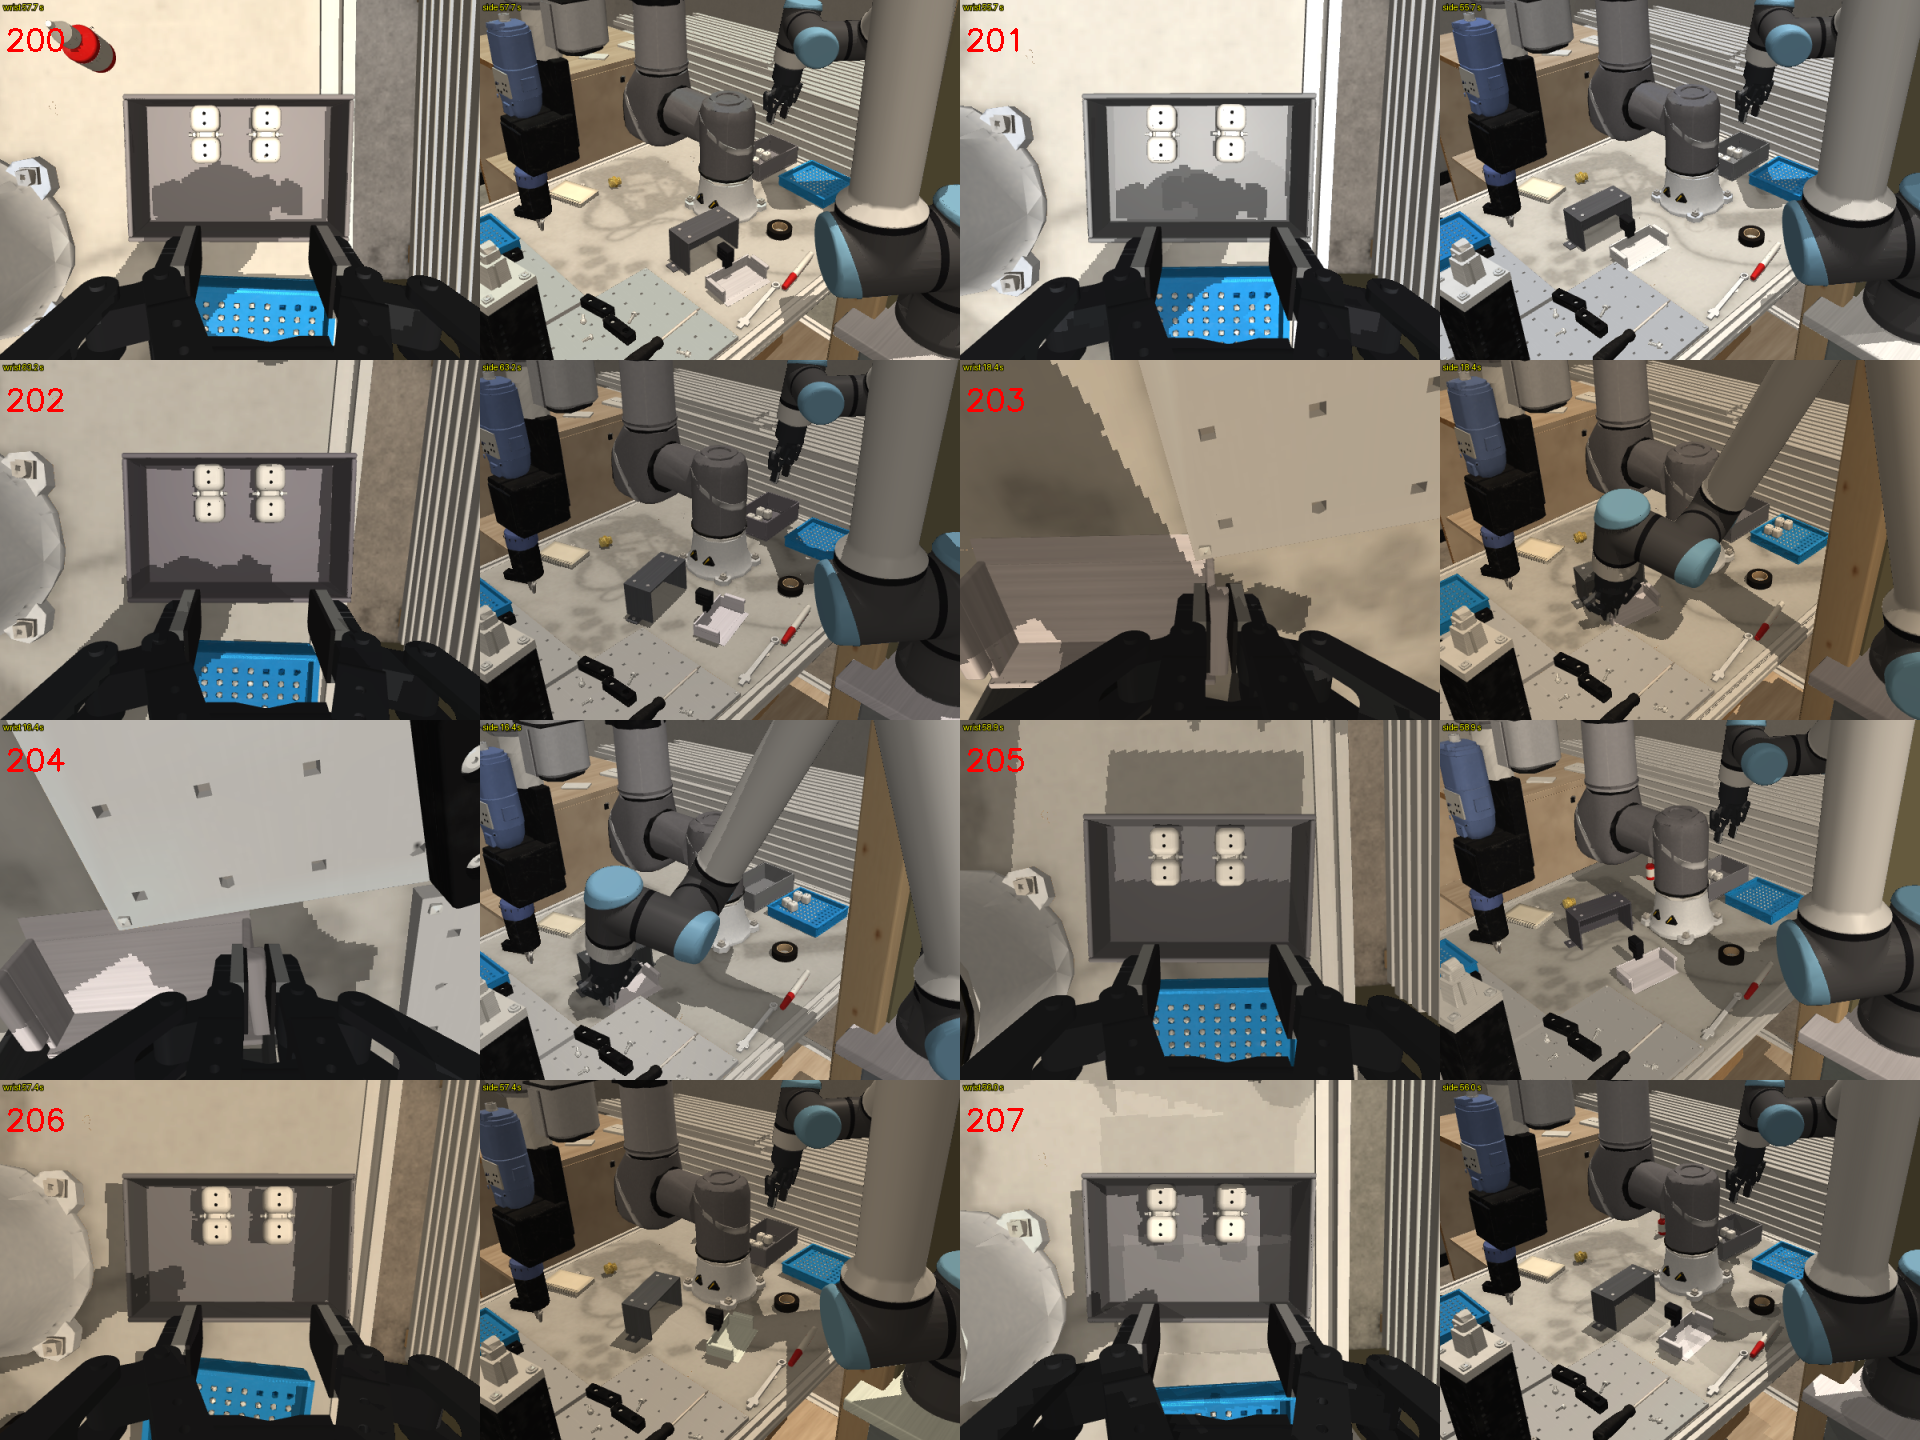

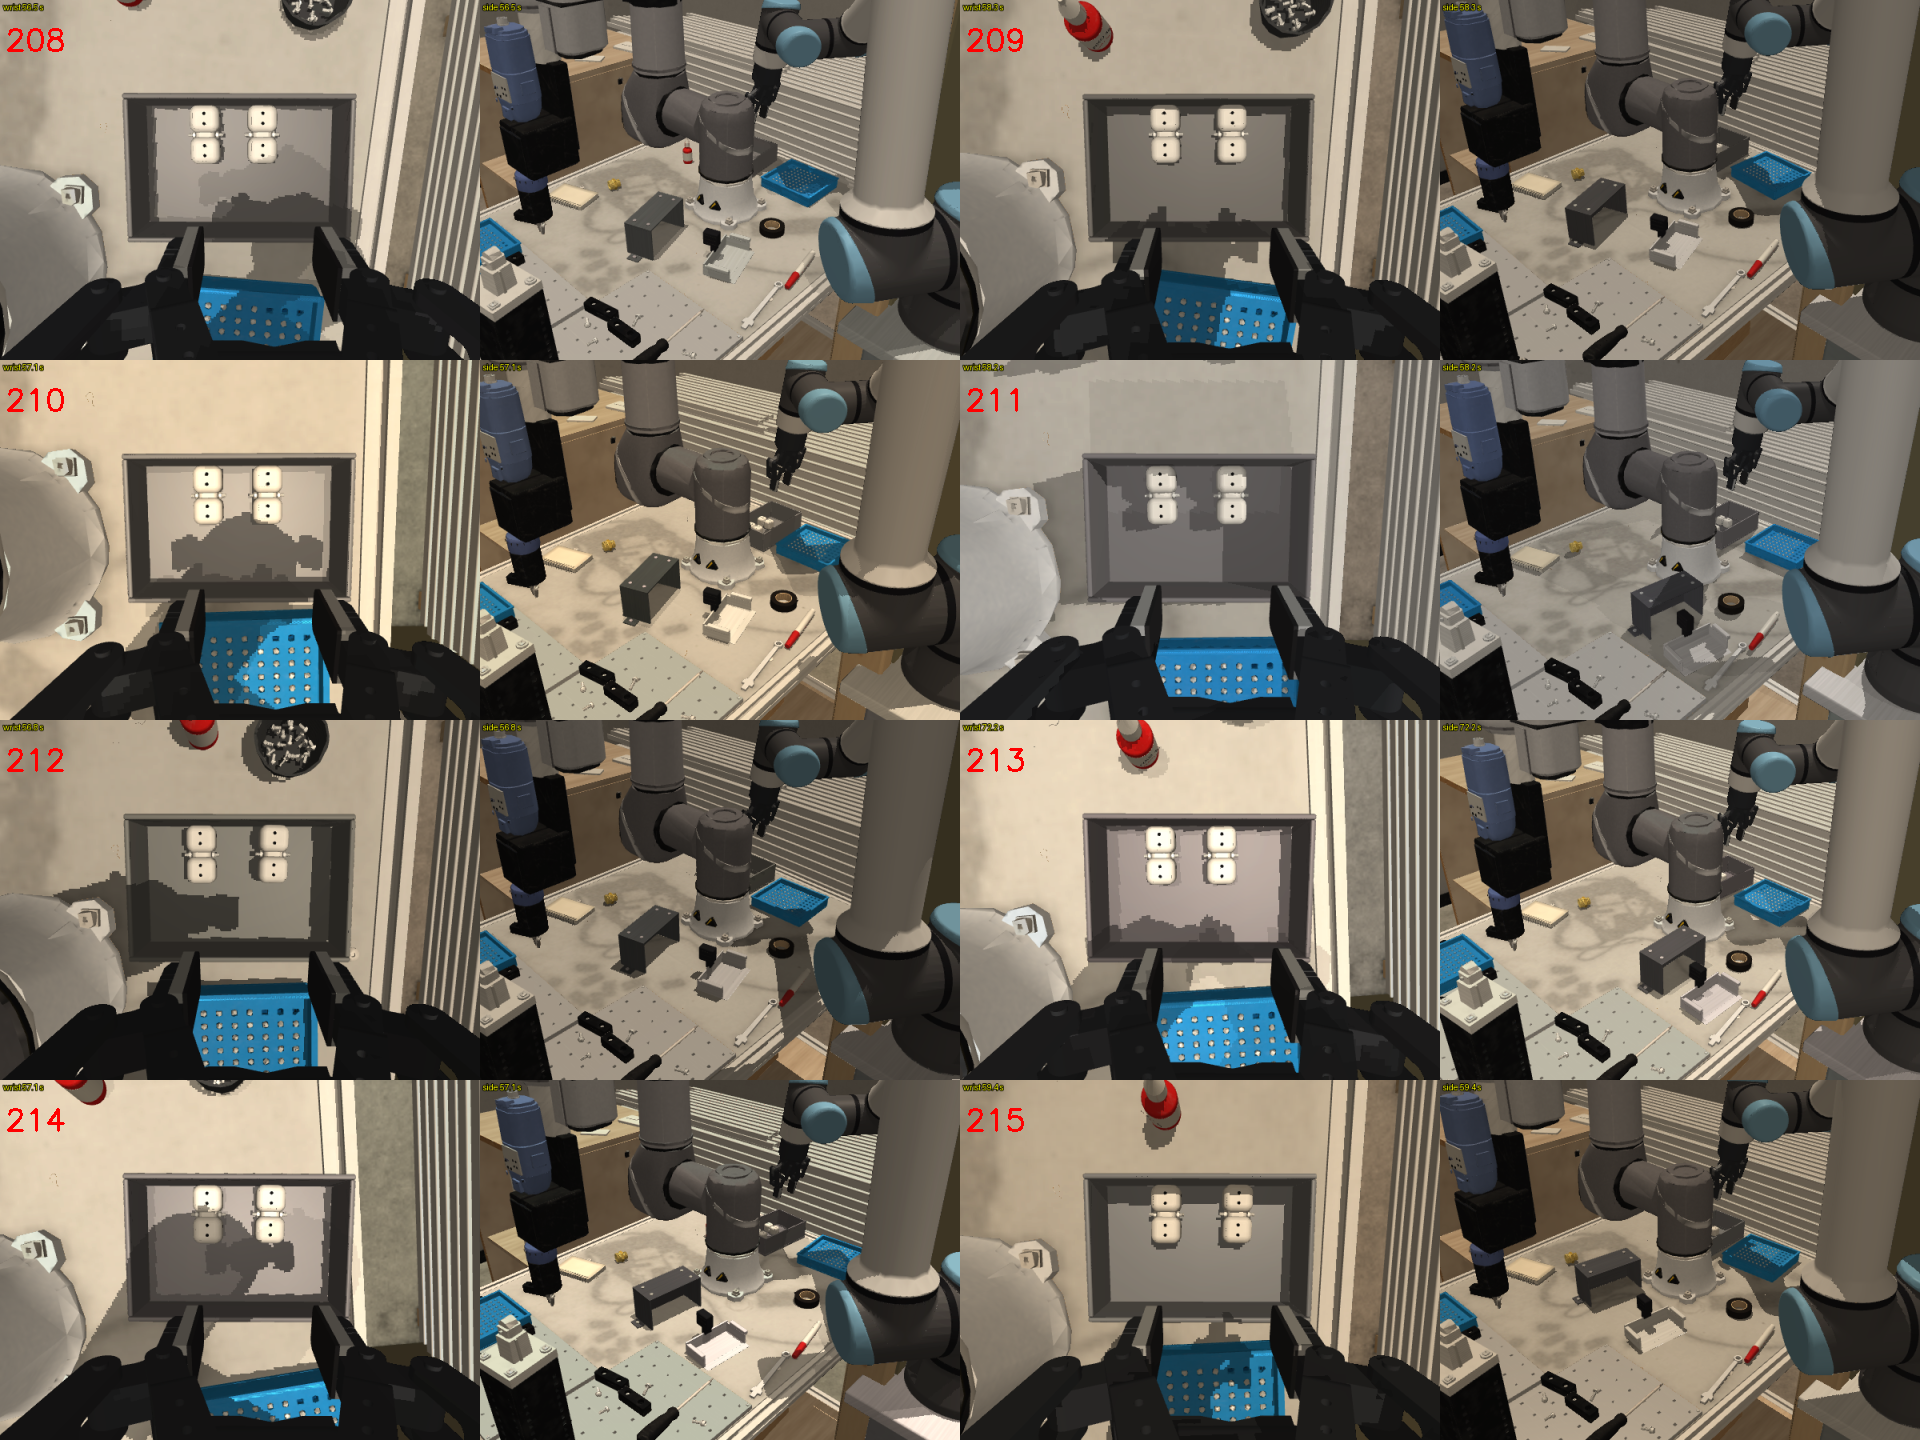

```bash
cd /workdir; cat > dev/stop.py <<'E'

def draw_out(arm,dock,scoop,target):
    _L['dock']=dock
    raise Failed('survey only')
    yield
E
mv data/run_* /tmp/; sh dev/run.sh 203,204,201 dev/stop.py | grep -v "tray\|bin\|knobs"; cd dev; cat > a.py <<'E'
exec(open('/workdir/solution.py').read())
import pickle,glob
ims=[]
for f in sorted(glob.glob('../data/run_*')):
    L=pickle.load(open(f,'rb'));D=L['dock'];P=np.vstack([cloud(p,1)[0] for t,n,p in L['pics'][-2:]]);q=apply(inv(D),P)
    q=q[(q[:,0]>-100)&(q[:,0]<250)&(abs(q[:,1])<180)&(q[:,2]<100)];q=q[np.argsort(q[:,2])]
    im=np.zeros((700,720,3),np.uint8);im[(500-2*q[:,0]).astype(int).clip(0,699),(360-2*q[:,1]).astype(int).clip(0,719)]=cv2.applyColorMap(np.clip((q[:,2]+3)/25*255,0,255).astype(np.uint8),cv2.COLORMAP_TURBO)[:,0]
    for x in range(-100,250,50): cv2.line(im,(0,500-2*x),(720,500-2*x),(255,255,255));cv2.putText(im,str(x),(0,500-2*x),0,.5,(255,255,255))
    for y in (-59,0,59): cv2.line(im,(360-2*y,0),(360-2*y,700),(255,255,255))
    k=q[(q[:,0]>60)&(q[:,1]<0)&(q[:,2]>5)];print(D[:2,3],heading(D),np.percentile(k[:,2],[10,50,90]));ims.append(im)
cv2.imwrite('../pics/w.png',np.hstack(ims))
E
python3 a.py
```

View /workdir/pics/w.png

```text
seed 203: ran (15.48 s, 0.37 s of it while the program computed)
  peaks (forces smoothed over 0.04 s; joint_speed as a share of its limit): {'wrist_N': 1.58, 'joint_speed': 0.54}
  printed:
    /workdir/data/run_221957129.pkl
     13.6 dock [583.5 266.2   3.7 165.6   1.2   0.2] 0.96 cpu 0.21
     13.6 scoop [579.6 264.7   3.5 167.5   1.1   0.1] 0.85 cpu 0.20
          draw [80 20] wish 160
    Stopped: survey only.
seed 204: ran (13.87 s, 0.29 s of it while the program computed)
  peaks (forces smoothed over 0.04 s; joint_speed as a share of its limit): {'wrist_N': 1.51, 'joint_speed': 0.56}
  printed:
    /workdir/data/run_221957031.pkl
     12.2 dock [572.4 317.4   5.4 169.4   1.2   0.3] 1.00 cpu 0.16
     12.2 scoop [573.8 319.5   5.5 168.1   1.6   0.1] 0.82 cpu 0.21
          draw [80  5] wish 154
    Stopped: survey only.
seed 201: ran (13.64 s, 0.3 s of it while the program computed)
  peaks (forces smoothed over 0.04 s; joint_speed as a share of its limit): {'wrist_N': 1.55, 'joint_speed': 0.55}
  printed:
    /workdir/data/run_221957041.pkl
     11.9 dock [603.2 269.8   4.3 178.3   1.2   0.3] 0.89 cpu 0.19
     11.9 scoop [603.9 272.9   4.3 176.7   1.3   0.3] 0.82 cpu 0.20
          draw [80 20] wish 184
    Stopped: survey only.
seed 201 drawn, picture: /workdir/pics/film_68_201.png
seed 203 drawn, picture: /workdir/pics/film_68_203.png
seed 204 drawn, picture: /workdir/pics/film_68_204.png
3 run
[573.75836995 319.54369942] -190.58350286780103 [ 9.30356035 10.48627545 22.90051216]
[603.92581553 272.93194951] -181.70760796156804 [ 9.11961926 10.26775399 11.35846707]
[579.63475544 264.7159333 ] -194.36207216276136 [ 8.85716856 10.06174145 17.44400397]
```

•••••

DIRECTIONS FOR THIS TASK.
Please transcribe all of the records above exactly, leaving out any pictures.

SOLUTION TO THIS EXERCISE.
```bash
cd /workdir; cat > dev/stop.py <<'E'

def draw_out(arm,dock,scoop,target):
    _L['dock']=dock
    raise Failed('survey only')
    yield
E
mv data/run_* /tmp/; sh dev/run.sh 203,204,201 dev/stop.py | grep -v "tray\|bin\|knobs"; cd dev; cat > a.py <<'E'
exec(open('/workdir/solution.py').read())
import pickle,glob
ims=[]
for f in sorted(glob.glob('../data/run_*')):
    L=pickle.load(open(f,'rb'));D=L['dock'];P=np.vstack([cloud(p,1)[0] for t,n,p in L['pics'][-2:]]);q=apply(inv(D),P)
    q=q[(q[:,0]>-100)&(q[:,0]<250)&(abs(q[:,1])<180)&(q[:,2]<100)];q=q[np.argsort(q[:,2])]
    im=np.zeros((700,720,3),np.uint8);im[(500-2*q[:,0]).astype(int).clip(0,699),(360-2*q[:,1]).astype(int).clip(0,719)]=cv2.applyColorMap(np.clip((q[:,2]+3)/25*255,0,255).astype(np.uint8),cv2.COLORMAP_TURBO)[:,0]
    for x in range(-100,250,50): cv2.line(im,(0,500-2*x),(720,500-2*x),(255,255,255));cv2.putText(im,str(x),(0,500-2*x),0,.5,(255,255,255))
    for y in (-59,0,59): cv2.line(im,(360-2*y,0),(360-2*y,700),(255,255,255))
    k=q[(q[:,0]>60)&(q[:,1]<0)&(q[:,2]>5)];print(D[:2,3],heading(D),np.percentile(k[:,2],[10,50,90]));ims.append(im)
cv2.imwrite('../pics/w.png',np.hstack(ims))
E
python3 a.py
```

View /workdir/pics/w.png

```text
seed 203: ran (15.48 s, 0.37 s of it while the program computed)
  peaks (forces smoothed over 0.04 s; joint_speed as a share of its limit): {'wrist_N': 1.58, 'joint_speed': 0.54}
  printed:
    /workdir/data/run_221957129.pkl
     13.6 dock [583.5 266.2   3.7 165.6   1.2   0.2] 0.96 cpu 0.21
     13.6 scoop [579.6 264.7   3.5 167.5   1.1   0.1] 0.85 cpu 0.20
          draw [80 20] wish 160
    Stopped: survey only.
seed 204: ran (13.87 s, 0.29 s of it while the program computed)
  peaks (forces smoothed over 0.04 s; joint_speed as a share of its limit): {'wrist_N': 1.51, 'joint_speed': 0.56}
  printed:
    /workdir/data/run_221957031.pkl
     12.2 dock [572.4 317.4   5.4 169.4   1.2   0.3] 1.00 cpu 0.16
     12.2 scoop [573.8 319.5   5.5 168.1   1.6   0.1] 0.82 cpu 0.21
          draw [80  5] wish 154
    Stopped: survey only.
seed 201: ran (13.64 s, 0.3 s of it while the program computed)
  peaks (forces smoothed over 0.04 s; joint_speed as a share of its limit): {'wrist_N': 1.55, 'joint_speed': 0.55}
  printed:
    /workdir/data/run_221957041.pkl
     11.9 dock [603.2 269.8   4.3 178.3   1.2   0.3] 0.89 cpu 0.19
     11.9 scoop [603.9 272.9   4.3 176.7   1.3   0.3] 0.82 cpu 0.20
          draw [80 20] wish 184
    Stopped: survey only.
seed 201 drawn, picture: /workdir/pics/film_68_201.png
seed 203 drawn, picture: /workdir/pics/film_68_203.png
seed 204 drawn, picture: /workdir/pics/film_68_204.png
3 run
[573.75836995 319.54369942] -190.58350286780103 [ 9.30356035 10.48627545 22.90051216]
[603.92581553 272.93194951] -181.70760796156804 [ 9.11961926 10.26775399 11.35846707]
[579.63475544 264.7159333 ] -194.36207216276136 [ 8.85716856 10.06174145 17.44400397]
```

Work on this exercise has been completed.